The second key concept underlying the Fast Track Reference Architectures involves optimizing throughput by taking a balanced approach to hardware. Rather than looking at factors such CPUs, I/O channels, and the I/O capacity of the storage system in isolation, a balanced approach assesses the collective impact of these components on total throughput. This helps to avoid the accidental creation of bottlenecks in the system, which can occur if the throughput of any one of the components is not balanced against the others. For example, if the storage system does not have enough drives, or the drives are not fast enough, the speed at which data is read from them will not be fast enough to match the capacity of the other hardware components (CPUs and the system bus primarily), and performance will suffer. This can be confusing to administrators because monitoring may reveal that, for example, your CPUs have spare capacity, and yet response times are still poor. Adding more CPUs would have no effect in this scenario, because the problem is that the hardware is not balanced correctly. Solving the problem involves improving the throughput of the limiting factor, which in this case is the storage system. A balanced approach starts with the CPUs, evaluating the amount of data that each core can process as it is fed in, and the other components are balanced against this.

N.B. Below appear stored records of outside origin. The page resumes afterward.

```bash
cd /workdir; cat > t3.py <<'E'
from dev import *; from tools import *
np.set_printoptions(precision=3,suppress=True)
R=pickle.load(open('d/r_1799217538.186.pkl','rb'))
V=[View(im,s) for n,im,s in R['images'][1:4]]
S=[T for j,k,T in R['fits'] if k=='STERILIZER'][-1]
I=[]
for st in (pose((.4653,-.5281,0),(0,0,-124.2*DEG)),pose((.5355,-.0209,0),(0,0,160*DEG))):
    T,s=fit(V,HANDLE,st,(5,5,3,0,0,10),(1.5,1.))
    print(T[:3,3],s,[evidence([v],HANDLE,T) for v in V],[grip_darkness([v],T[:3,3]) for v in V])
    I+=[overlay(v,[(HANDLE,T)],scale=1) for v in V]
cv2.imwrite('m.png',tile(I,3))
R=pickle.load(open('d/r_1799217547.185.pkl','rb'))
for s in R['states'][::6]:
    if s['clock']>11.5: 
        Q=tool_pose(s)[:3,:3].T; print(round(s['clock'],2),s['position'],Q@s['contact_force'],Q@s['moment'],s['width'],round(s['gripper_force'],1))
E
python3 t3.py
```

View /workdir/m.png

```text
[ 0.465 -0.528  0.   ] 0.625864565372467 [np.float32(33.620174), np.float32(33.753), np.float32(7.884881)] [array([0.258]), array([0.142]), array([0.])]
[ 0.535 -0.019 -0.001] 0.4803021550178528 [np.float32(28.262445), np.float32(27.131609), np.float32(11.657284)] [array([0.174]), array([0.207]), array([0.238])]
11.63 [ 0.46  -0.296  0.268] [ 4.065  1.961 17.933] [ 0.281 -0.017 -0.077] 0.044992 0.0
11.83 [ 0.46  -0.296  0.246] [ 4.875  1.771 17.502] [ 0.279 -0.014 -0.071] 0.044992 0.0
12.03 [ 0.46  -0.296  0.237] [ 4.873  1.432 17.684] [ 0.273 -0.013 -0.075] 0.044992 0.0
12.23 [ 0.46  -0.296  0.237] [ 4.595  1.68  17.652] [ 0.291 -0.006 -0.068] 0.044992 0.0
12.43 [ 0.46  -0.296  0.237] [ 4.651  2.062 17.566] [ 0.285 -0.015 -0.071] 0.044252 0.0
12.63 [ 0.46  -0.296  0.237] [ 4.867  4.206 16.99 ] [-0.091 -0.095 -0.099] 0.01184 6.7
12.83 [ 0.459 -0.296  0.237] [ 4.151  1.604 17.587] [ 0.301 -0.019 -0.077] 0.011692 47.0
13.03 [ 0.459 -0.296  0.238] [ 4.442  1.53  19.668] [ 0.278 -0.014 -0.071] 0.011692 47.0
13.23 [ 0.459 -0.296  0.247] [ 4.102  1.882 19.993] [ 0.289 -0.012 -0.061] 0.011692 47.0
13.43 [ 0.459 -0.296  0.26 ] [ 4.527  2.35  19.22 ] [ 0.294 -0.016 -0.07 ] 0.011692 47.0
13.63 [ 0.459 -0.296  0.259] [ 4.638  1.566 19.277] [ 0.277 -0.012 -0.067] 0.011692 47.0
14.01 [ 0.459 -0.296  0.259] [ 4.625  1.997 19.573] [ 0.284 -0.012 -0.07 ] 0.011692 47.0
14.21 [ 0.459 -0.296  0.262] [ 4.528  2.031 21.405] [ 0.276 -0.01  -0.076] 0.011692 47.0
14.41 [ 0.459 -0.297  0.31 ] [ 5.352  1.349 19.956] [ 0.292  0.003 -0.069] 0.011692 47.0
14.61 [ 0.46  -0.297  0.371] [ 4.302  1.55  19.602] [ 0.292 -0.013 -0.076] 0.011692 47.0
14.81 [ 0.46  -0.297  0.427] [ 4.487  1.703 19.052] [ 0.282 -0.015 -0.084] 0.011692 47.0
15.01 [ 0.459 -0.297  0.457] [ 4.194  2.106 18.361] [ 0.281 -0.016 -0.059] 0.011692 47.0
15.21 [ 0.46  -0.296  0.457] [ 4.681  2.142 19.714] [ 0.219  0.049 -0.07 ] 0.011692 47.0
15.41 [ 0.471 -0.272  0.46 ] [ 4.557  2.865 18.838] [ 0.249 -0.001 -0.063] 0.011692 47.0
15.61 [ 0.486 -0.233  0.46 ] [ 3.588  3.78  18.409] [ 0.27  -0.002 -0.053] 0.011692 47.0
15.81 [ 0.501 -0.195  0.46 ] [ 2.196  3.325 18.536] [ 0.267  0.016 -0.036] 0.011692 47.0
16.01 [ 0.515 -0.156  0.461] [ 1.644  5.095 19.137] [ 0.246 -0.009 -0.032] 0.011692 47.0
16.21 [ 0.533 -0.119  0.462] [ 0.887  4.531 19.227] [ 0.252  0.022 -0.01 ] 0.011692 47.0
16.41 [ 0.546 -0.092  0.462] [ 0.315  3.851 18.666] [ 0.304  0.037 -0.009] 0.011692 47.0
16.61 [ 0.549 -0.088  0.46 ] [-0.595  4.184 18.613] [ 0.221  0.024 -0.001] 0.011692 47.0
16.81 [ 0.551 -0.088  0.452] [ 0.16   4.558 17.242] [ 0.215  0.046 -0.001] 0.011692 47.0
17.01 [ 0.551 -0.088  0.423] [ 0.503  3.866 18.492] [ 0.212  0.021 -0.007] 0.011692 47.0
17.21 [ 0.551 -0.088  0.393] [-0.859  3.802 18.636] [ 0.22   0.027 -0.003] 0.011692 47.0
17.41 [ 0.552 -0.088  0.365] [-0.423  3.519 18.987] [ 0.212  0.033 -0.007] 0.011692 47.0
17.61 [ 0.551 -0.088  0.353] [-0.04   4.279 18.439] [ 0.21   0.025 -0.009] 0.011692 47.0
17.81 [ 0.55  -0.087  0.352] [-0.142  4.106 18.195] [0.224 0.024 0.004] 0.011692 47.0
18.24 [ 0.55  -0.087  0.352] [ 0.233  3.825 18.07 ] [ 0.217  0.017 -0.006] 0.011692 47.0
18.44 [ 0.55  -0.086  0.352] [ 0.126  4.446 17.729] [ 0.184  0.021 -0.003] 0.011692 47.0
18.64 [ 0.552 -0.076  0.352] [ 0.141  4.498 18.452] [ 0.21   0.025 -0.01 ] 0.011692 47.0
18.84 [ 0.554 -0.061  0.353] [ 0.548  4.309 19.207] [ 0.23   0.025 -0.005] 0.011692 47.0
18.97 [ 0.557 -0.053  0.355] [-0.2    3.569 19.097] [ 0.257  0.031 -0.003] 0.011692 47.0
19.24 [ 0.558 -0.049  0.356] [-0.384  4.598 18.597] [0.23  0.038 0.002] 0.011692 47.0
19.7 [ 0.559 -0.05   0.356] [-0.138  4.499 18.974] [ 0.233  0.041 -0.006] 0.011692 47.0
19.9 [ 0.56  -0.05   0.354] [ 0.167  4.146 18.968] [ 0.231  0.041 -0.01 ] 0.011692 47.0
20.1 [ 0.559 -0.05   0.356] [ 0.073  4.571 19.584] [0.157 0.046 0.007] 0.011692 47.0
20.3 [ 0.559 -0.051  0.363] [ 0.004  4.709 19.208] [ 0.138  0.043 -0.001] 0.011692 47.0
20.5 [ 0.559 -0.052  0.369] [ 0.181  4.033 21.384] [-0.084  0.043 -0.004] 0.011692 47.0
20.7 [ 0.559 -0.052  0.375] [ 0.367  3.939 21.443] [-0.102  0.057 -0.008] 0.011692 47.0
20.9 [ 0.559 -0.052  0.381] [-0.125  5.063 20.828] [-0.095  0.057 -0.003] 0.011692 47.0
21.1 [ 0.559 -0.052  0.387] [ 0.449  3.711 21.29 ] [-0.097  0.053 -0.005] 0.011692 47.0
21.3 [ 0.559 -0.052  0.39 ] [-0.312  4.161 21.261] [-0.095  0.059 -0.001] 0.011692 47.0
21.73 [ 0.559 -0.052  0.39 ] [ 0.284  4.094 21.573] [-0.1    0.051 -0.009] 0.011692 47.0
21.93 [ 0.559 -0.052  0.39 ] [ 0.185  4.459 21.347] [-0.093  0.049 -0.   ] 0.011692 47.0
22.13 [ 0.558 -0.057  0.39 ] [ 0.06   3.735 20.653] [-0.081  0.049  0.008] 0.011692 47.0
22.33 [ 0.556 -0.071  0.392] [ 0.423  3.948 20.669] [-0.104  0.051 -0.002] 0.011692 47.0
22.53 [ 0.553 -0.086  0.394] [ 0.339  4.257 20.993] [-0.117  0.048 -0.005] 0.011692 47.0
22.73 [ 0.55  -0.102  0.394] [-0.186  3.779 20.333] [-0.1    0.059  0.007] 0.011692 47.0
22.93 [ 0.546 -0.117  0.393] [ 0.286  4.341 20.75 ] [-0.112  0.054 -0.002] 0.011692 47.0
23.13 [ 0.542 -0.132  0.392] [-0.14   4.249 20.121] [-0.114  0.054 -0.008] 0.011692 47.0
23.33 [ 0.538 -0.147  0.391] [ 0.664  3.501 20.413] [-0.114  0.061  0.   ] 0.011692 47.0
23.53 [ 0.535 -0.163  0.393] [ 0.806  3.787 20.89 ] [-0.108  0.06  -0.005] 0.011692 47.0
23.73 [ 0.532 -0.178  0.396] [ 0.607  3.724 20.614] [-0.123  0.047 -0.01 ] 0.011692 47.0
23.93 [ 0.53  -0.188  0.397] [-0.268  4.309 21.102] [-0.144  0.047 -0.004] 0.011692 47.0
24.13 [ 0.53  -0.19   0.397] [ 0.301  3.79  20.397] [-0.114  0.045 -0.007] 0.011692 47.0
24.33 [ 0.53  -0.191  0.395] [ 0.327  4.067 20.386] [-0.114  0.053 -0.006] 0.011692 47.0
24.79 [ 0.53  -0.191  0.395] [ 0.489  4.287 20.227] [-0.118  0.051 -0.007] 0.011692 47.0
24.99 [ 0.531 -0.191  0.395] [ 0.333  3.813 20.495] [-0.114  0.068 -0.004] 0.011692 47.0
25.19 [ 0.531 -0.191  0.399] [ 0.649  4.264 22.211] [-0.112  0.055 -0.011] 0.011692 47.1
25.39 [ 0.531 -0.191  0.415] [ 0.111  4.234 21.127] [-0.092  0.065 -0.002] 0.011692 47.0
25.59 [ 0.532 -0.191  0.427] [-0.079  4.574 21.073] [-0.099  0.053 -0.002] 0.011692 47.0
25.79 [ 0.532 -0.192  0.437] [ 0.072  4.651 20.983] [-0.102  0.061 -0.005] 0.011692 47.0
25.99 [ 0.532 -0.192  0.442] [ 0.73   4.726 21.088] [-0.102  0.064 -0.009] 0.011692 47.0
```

Project Madison – Scaling to Petabyte Levels
The Fast Track reference architectures we’ve discussed here are all based on a symmetric multiprocessing (or SMP) ‘shared everything’ model, in which your database is hosted on a single powerful server with dedicated CPU and disk resources. These configurations offer excellent value, scalability, and performance for databases in the 4 – 32 terabyte range, but they are unsuitable for larger implementations because the resultant increased resource contention erodes the performance benefits. An extended set of reference architectures, codenamed ‘Project Madison’, are due for release in the near future. Madison provides a scale-out, shared nothing architecture based upon the concept ‘massive parallel processing’ (or MPP), in which multiple servers work together, coordinated by an MPP query optimizer . ‘Shared nothing’ refers to the fact that each server has its own set of resources, which it does not share with any of the other servers. Madison enables growth from terabyte levels to petabyte levels through scaling out, providing a growth path for businesses that meets their requirements now and in the future.